Quelle: von Queis, Dietrich 2009: Interkulturelle Kompetenz: Praxisratgeber zum Umgang mit internationalen Studierenden, S. 34 ff.
Die KPSI-Methode
Kultur ist häufig nur einer von mehreren Einflussfaktoren auf die Kommunikation und das Verhalten von Menschen. In der KPSI-Methode versucht man, mit Fragen zu Kultur, Persönlichkeit, Situation und Institution zu klären, warum es zu bestimmten Interaktionen gekommen ist.
Hier eine Auswahl der Faktoren, die eine Rolle spielen können:
KULTUR: (unausgesprochene) Vorannahmen, Gewohnheiten, erwartete Rituale, Kommunikationsstile, Tabus, …
PERSÖNLICHKEIT: Lebenserfahrung, Charakter, Stimmungen & Emotionen, Rolle, Sympathien, Vorurteile, körperliche & psychische Verfassung, Fähigkeiten & Einschränkungen, …
SITUATION: Uhrzeit, Zeitdruck, Gerüche, Geräusche, Störungen, Ort, gibt es Zuschauer*innen? …
INSTITUTION: Gepflogenheiten, Vorschriften, Zuständigkeiten, Handlungsspielraum, Status, Hierarchien?
Quelle: Hiller, Gundula Gwenn 2016: Eine Frage der Perspektive: Critical Incidents aus Studentenwerken und Hochschulverwaltung. 30 Fallbeispiele aus der Praxis mit 93 interkulturellen Einschätzungen von Studierenden und Mitarbeitenden. Herausgeber: Deutsches Studentenwerk.
Beispiel: Gruppenarbeit (Diego)
Die folgende Situation erlebte ein chilenischer Student mit zwei deutschen Studierenden im Wintersemester 2009/2010 an einer deutschen Hochschule. Lesen Sie den Fall und analysieren Sie ihn mit der KPSI-Methode: Was hat zu der Irritation auf beiden Seiten geführt? Welche Rolle spielten hier Kulturunterschiede, die Persönlichkeiten der Beteiligten, die konkrete Situation und die Institution (Hochschule) in deren Kontext die Situation stattfindet? In welche der beiden Seiten können Sie sich persönlich besser einfühlen und warum?

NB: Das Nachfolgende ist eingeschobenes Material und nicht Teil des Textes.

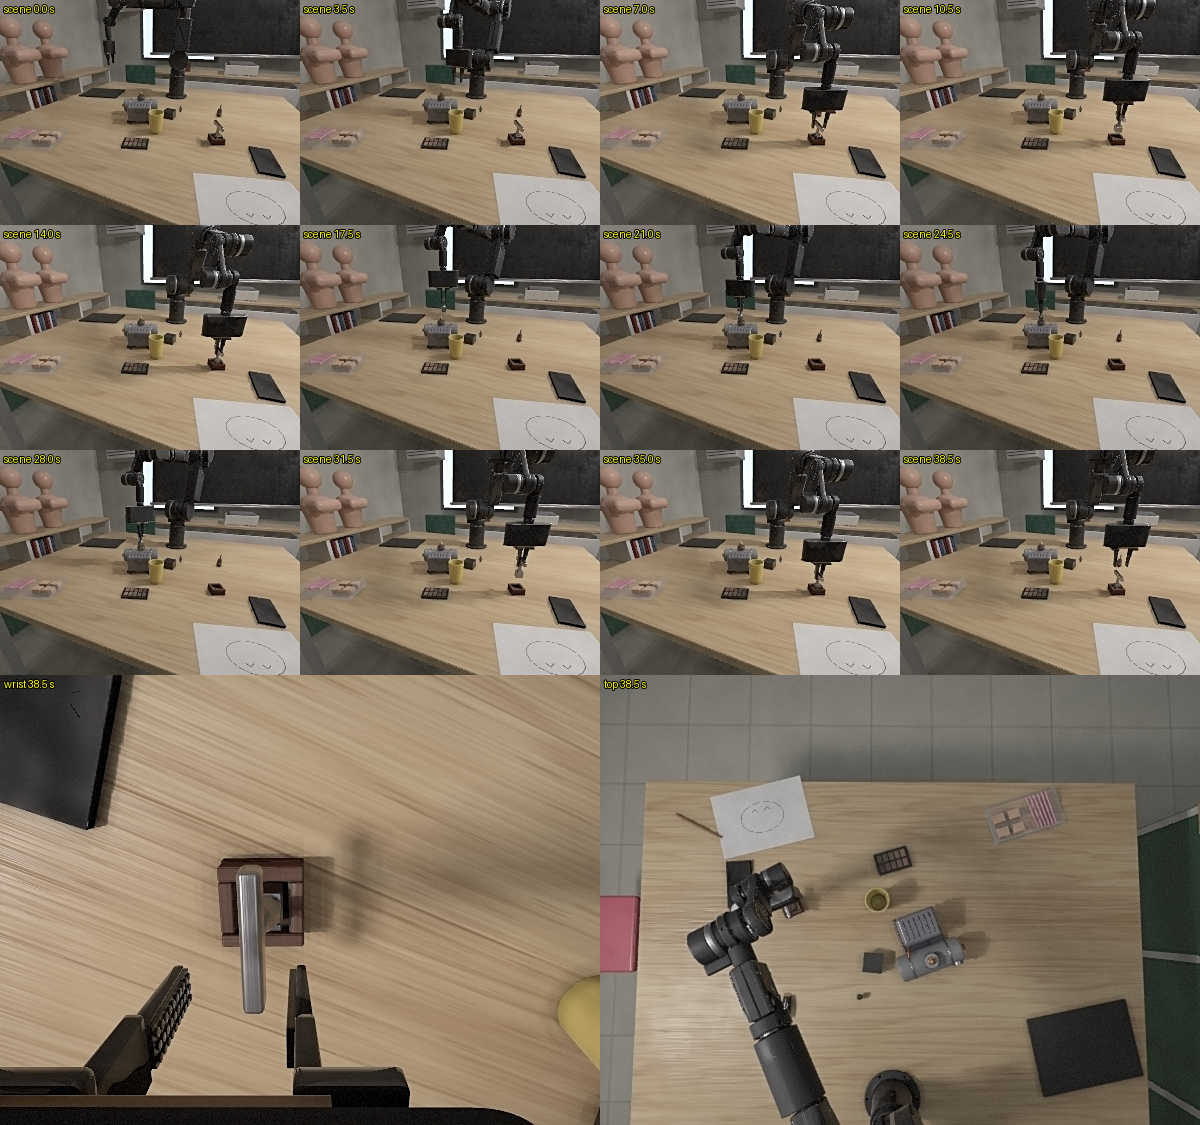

Der chilenische Student Diego besucht während seines Auslandsstudiums an einer deutschen Universität ein Seminar, in dem er mit zwei deutschen Studenten zusammen ein Referat halten muss. Die beiden deutschen Studenten schlagen vor, sich zur Vorbereitung des Referates möglichst bald einmal zu treffen. Am verabredeten Tag erscheint der chilenische Student über eine halbe Stunde nach dem vereinbarten Zeitpunkt, da er in der Mensa viele interessante Menschen getroffen hat und dabei nicht bemerkt hat, wie die Zeit verging. Als er zum Treffpunkt kommt, ist nur noch einer der Kommilitonen anwesend. Dieser erklärt Diego recht kurz angebunden und offensichtlich verärgert, dass er jetzt auch gehen müsse, da er noch eine andere Verabredung habe, und dass der andere Kommilitone bereits gegangen sei. Sie hätten eine Gliederung erarbeitet und das Referat aufgeteilt. Der deutsche Student überreicht Diego die entsprechenden Unterlagen und verabschiedet sich schnell. Diego ist erstaunt, dass das Treffen so schnell beendet ist und die deutschen Studenten offensichtlich nur eine knappe Stunde dafür eingeplant hatten.
Quelle: MUMIS-Projekt der Universität Kassel, der Universität Siegen und der Universität Hamburg, www.uni-kassel.de/mumis/www.mumis-projekt.de/mumis/index.php/critical-incidents.html (Nummer des Falls: C 19)
Beispiel: Unterschiedliche Lernkulturen (Kim)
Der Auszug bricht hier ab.